Senate Republican leaders are plotting a new strategy that they hope will allow them to prevent a shutdown of the Department of Homeland Security (DHS) next week.

They are considering a plan in which they would split off legislation attacking President Obama’s executive action on immigration from funding for DHS, according to a Senate GOP aide familiar with the discussions.

Senate GOP leaders are also looking at dropping any effort to overturn Obama’s 2012 executive action, which set up the Deferred Action for Childhood Arrivals (DACA) program. Polls suggest this program is more popular because it helps illegal immigrants who came to the country as children.

Republicans think they can win over Democratic votes if they seek to overturn only Obama’s 2014 executive action, which even some centrist Democrats have criticized.

Still, it remains unclear whether conservative Republicans would go along with splitting the immigration issue from homeland security funding.

“There’s another angle we’re going to try to approach on it,” said a Senate Republican aide. “The goal is to bring up the issue of executive amnesty and have a determination of just that issue.

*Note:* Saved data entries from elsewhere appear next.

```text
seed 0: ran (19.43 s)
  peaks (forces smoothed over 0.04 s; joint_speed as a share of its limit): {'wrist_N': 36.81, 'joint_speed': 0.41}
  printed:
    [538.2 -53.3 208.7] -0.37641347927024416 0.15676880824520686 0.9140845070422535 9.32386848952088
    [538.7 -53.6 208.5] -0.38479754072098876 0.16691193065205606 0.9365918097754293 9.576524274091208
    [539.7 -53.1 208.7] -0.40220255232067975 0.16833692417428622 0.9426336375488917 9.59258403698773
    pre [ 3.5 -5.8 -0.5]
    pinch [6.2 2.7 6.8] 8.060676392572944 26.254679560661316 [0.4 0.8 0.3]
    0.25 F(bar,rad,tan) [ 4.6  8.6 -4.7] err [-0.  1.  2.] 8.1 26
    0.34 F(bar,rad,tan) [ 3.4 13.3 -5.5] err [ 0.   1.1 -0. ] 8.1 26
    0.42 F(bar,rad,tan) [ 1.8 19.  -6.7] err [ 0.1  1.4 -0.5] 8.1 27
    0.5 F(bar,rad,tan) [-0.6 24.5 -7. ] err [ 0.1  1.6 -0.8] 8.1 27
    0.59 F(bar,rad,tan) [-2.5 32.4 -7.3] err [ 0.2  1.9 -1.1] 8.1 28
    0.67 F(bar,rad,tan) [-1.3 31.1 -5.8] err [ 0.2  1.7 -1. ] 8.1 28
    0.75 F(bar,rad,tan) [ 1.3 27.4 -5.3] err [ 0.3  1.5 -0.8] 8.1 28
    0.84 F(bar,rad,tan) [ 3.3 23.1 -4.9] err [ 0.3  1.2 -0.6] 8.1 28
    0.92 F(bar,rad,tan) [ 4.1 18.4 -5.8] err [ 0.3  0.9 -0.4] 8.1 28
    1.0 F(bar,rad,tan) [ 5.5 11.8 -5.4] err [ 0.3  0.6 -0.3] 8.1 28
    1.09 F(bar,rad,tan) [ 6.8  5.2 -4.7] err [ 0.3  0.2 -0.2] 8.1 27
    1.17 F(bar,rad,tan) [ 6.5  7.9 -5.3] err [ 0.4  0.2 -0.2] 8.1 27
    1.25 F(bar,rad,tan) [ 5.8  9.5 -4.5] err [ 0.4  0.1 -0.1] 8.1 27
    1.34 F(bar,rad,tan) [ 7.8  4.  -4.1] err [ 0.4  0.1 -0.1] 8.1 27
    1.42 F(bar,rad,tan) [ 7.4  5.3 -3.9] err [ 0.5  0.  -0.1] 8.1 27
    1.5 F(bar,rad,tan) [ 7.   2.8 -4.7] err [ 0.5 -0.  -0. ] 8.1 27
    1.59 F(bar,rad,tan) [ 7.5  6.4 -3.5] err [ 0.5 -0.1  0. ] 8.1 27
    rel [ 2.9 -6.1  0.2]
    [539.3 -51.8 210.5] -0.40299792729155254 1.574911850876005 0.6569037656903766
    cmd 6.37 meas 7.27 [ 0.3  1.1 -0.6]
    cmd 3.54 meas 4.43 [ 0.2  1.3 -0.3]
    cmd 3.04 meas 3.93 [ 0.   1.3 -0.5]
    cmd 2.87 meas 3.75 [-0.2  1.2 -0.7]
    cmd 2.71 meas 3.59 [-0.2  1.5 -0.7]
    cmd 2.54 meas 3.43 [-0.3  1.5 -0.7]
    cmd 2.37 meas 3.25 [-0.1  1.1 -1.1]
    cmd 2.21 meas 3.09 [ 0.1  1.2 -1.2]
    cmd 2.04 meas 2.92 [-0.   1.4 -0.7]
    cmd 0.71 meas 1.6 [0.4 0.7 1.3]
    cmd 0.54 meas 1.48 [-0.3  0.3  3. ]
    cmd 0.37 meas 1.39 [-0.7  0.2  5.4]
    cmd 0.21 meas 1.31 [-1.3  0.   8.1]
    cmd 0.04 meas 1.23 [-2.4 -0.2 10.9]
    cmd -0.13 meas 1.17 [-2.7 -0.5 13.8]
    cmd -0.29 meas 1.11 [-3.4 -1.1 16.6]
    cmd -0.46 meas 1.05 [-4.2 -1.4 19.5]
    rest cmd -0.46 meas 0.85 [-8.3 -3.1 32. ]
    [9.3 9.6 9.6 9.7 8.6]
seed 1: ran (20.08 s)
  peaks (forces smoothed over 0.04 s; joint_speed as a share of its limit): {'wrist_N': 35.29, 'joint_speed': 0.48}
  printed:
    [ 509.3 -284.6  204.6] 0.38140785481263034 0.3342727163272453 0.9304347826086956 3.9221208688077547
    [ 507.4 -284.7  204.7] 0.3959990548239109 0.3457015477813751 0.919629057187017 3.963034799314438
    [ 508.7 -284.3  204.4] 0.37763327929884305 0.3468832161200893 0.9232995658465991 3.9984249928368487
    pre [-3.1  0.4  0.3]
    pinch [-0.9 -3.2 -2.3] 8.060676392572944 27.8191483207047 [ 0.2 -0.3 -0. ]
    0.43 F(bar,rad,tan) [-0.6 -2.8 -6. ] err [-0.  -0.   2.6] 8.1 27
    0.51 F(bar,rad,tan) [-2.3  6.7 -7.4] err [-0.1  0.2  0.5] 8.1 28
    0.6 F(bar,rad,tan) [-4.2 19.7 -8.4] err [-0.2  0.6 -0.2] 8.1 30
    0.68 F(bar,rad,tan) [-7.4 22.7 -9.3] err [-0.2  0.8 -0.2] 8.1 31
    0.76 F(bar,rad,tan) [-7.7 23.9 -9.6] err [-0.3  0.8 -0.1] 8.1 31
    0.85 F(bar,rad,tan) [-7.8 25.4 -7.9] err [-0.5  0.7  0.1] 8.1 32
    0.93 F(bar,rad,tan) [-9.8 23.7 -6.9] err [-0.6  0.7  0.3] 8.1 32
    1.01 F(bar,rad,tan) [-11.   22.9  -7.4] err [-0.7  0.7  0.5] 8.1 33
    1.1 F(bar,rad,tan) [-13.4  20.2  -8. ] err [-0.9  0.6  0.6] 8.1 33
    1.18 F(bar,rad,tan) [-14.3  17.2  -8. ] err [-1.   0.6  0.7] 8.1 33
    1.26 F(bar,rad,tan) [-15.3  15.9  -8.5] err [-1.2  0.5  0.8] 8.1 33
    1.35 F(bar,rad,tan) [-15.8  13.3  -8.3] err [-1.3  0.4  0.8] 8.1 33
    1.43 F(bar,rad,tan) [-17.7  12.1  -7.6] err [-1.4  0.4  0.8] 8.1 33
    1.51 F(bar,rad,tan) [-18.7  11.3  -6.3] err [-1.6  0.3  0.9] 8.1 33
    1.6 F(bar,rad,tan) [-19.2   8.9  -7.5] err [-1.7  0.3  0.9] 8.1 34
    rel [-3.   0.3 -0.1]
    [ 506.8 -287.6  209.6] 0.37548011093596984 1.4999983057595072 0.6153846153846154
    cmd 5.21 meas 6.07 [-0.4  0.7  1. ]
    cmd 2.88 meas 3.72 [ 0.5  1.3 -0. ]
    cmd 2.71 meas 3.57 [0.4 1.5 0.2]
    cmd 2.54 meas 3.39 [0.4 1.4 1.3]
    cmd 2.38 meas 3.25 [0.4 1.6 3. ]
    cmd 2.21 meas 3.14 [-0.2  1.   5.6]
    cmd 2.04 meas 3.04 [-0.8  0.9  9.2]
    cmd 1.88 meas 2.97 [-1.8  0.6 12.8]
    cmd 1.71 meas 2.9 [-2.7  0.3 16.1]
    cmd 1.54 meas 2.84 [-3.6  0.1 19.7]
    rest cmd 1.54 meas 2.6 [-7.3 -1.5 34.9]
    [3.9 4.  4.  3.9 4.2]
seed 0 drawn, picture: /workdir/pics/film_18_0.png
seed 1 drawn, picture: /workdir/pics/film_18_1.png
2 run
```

“We would try to have a vote on just that issue,” the aide added. “Does it have to be addressed as part of DHS, or can it be addressed separately? If we can get to that issue and have a vote on that issue, then you come back to DHS appropriations.

“That’s the issue some of the Democrats have a problem with the administration as well as the Republicans. But when you throw in all the other issues, Dreamers and all the other things that came over from the House, you don’t have as much Democratic support,” the source said.

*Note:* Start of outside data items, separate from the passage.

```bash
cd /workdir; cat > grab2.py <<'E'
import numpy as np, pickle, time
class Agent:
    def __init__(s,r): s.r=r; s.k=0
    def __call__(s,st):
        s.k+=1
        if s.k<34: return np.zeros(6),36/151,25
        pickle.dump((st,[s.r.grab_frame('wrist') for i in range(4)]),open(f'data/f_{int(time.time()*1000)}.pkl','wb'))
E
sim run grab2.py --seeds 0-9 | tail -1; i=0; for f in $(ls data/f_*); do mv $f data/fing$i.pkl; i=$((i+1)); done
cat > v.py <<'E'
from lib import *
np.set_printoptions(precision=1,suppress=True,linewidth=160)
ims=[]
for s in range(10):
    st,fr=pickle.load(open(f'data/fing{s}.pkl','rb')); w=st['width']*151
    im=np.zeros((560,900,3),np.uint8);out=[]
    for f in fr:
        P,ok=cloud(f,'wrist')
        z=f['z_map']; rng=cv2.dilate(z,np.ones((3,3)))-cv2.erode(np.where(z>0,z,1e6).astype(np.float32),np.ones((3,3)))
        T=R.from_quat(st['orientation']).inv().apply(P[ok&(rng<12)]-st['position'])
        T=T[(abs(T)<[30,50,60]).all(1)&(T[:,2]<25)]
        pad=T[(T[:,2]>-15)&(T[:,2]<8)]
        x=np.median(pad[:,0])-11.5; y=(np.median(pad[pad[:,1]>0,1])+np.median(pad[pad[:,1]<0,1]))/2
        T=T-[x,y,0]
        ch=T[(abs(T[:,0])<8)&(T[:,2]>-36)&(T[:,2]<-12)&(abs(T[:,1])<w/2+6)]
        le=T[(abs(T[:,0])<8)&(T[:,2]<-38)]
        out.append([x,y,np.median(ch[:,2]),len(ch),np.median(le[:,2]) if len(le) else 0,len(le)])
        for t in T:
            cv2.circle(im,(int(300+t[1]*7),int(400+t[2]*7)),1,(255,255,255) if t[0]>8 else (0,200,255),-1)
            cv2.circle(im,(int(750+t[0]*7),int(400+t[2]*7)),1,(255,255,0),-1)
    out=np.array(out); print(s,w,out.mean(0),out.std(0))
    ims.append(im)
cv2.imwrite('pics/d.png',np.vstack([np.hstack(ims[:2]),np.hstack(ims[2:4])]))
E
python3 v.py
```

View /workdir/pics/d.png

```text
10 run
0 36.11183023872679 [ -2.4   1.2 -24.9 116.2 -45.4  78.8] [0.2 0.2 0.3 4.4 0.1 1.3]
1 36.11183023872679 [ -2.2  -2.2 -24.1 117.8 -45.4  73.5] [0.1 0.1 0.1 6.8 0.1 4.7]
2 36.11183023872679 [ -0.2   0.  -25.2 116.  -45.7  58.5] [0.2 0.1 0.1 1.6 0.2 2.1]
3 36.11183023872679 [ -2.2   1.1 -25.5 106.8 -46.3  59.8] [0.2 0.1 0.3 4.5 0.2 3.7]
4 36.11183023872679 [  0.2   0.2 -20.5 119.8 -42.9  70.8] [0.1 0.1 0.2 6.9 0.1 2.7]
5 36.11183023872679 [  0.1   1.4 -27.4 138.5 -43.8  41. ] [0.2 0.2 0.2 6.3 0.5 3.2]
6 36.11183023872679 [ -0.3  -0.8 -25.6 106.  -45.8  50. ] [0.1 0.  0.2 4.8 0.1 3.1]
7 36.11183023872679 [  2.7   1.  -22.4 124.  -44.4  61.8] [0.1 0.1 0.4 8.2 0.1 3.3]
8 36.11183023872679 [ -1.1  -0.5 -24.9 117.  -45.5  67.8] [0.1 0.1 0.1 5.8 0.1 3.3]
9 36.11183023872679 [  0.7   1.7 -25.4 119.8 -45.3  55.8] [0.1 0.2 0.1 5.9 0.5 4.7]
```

House Republicans will not have a chance to react to the plan until they return to town from a weeklong recess.

In the meantime, the Senate is scheduled to vote Monday for a fourth time on a House-passed homeland security funding bill that would reverse Obama’s 2014 and 2012 executive orders.

Don Stewart, a spokesman for Senate Majority Leader Mitch McConnell (R-Ky.), said the bill could be amended if Democrats allow it to reach the floor for debate.

“Any changes to the House bill require that we get on it. You can’t amend the bill unless you get on it,” he said.

But Democrats have shown no such intention. They have blocked the bill three times without suffering a single defection, and are unified in demanding a “clean” homeland security funding bill without controversial policy riders.

Some Senate Republicans think they would have a better chance of getting the 60 votes they need by focusing narrowly on the executive action from November.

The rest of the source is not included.